Fixed “Object not found” exception at opening some executable

Fixed “About” dialog

VBCompTester discontinued: Use VBReFormer Free Edition instead

You all know that Visual Basic 6 allows you to choose between Native Code and P-Code compilation.

Because one of the most recurrent questions of my customers was if VBReFormer Pro will support decompilation of their application, due to the simple fact they don’t know if it was compiled in Native or P-Code, I’ve made a tool called “VBCompTester”, some years ago, which show you if a binary file (.exe, .dll, .ocx, etc.) was compiled using Visual Basic 5 / 6 and with what compilation mode (native or P-Code ?).

I have also made this tools because VBReFormer Free edition was not supporting decompilation at all, while VBReFormer Pro does.

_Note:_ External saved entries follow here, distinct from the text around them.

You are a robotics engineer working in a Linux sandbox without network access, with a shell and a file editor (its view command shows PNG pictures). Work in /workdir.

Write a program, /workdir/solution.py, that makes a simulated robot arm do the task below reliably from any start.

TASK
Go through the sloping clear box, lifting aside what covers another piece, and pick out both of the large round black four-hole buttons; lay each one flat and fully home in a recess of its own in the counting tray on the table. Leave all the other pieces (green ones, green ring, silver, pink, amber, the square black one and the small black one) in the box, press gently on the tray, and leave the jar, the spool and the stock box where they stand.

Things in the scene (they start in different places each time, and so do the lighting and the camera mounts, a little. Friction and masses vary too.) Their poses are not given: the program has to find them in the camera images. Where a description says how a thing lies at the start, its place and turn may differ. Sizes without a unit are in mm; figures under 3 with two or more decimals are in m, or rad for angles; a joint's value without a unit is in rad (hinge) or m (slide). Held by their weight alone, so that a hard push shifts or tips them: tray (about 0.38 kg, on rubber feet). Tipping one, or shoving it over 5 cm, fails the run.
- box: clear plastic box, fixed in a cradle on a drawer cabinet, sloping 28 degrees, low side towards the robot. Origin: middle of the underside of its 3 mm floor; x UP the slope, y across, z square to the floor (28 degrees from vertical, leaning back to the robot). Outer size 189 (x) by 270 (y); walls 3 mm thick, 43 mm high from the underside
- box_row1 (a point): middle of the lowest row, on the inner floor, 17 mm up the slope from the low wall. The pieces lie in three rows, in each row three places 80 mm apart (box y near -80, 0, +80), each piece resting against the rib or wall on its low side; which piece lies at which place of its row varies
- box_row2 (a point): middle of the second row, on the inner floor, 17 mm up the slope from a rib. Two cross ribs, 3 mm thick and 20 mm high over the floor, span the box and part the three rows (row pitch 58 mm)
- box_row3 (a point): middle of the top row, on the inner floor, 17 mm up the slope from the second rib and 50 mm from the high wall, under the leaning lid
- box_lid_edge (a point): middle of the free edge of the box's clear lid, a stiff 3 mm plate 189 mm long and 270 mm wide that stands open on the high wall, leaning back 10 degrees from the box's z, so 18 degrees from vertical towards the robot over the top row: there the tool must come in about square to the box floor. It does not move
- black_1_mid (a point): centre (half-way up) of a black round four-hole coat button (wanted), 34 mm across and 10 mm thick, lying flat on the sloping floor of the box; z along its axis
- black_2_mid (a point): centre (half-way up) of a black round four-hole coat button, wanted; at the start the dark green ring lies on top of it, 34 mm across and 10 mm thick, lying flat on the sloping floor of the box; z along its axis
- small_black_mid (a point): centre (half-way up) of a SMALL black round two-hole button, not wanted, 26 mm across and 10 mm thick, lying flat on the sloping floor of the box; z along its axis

Then, you were not able to know, by using the free version, if the Pro one will support your application.

But the past year I decided to make VBReFormer Free and VBReFormer Professional from the same wood in order to give a real idea of VBReFormer Professional capabilities by using the free version.

Then, since June 2014, the both version of VBReFormer, free and pro, have the same features, but limited in the case of the Free edition.

Here are the main limitation of the Free Edition:

decompilation engine will not show name of code-inside object property in Free Edition. It will show something like “Me.[PROPERTY NOT VISIBLE IN FREE EDITION]” or “Me. [METHOD NOT VISIBLE IN FREE EDITION](param1, param2, param3)” in free edition; the feature of edition of GUI interface is not supported in Free Edition.

Since the Free Edition can now be used has a demonstration version of the Professional Edition of VBReFormer, I decided to discontinue the tool VBCompTester.

You can, and I advise you to use VBReFormer Free edition in order to know if your binary is made with Native or PCode option.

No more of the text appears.